Reste que les lignes de fracture entre identitaires et marinistes sont nombreuses : les uns défendent les « patries charnelles », les autres sont ja­cobins ; les uns se battent pour la dé­fense de la civilisation européenne quand les autres estiment qu’il n’est de civilisation que française ; et les identitaires ne sont pas réputés être particulièrement étatistes.
Sans parler de leur conception de la nationalité, qui n’a rien à voir avec celle, « républicaine », de Marine Le Pen.

Alter-Européen plutôt qu’européiste
Contacté par « Minute », Philippe Vardon, qui semble ne vouloir fâcher personne, feint de s’étonner de notre étonnement. « Je ne suis pas le premier identitaire à rejoindre le RBM. D’autres l’ont déjà fait et participent aux campagnes municipales. » Certes, Arnaud Naudin, responsable de l’agence d’in­formation identitaire Novopress, participe à la campagne de Robert Mé­nard à Béziers. Sauf qu’il est plus difficile à un cadre de l’importance de Vardon de dire qu’il a vu de la lumière et qu’il est entré.
Questionné sur son régionalisme, Vardon explique : « J’ai déjà répondu à Marie Christine Arnautu dans “Nice Matin“ : être régionaliste, ce n’est pas être indépendantiste. D’ailleurs, dans son livre Français d’abord, Le Pen lui-même s’affirmait régionaliste ! » Mais d’ajouter aussitôt, comme s’il craignait d’avoir proféré un gros mot : « Je préfère néanmoins me définir comme un enraciné. »
Et sur le fait qu’il soit ce qu’au FN on appelle un « européiste » ? Réponse de Vardon : « S’il est évident que je suis profondément attaché à l’Europe comme civilisation, je ne critique pas le jacobinisme de Paris pour aller me prosterner devant celui de Bruxelles ! Et j’a­vais fait campagne contre le Traité constitutionnel européen ! Je me considère comme un alter-Européen et me si­tue sur une ligne très proche de celle du géopolitologue Aymeric Chauprade qui vient de rejoindre le FN. »
Et Vardon de clore le débat, un brin agacé : « Il y a certainement moins de différences entre Florian Philippot et moi qu’entre NKM et Lionnel Luca ou Montebourg et Ayrault ! » Là, on tient le pari ! Pour parler clairement, Vardon représente à peu près tout ce que Philippot déteste…

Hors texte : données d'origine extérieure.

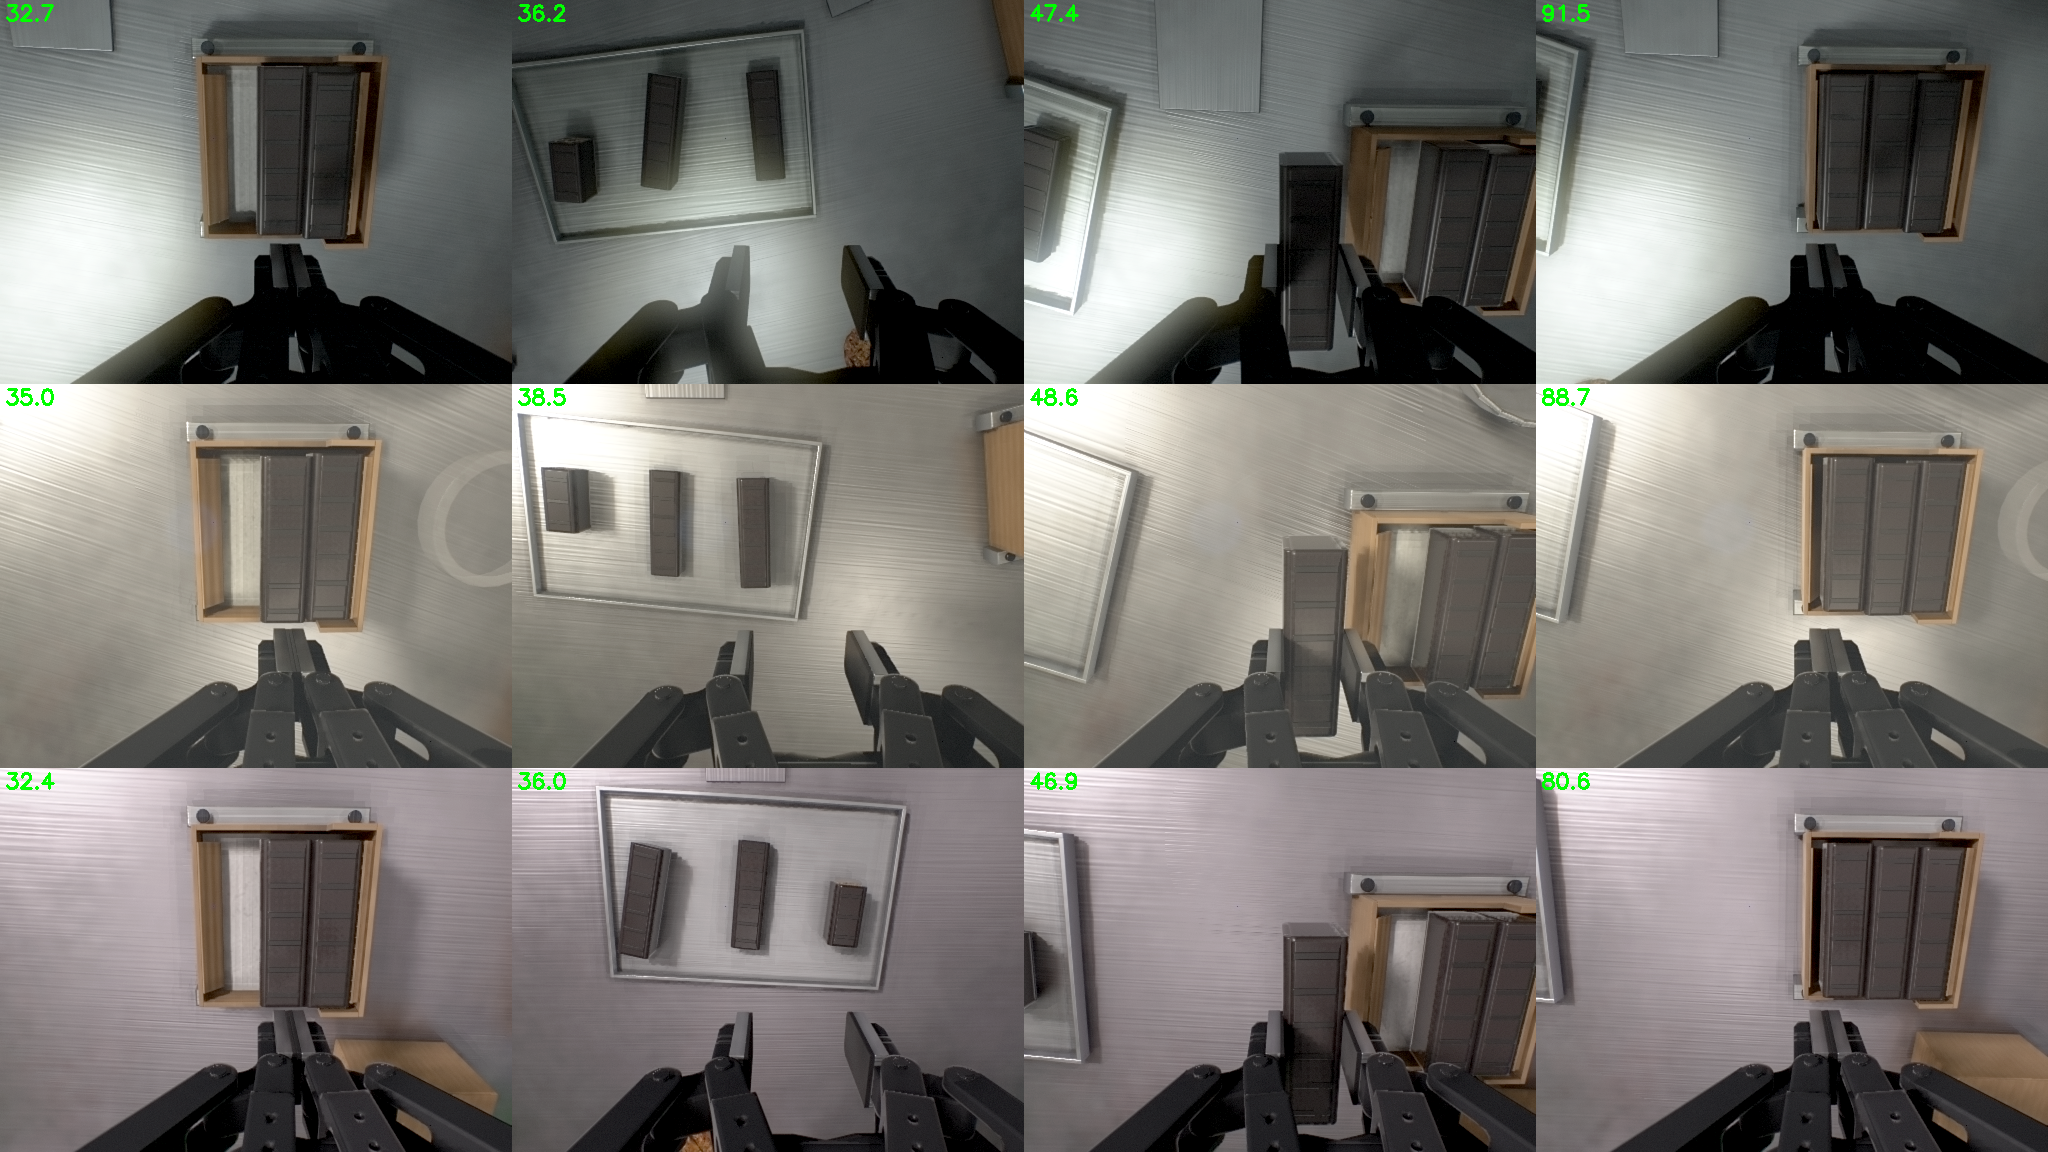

Il reste donc désormais à savoir quel impact cette adhésion au Rassemblement Bleu Marine peut avoir – et notamment si elle en annonce d’au­tres – et quelles vont être les réactions au sein du FN. De Saint-Cloud à Nanterre mais surtout à Nice, où Marie-Christine Arnautu, à qui il a tendu la main à plusieurs re­prises, va devoir composer. Ou pas.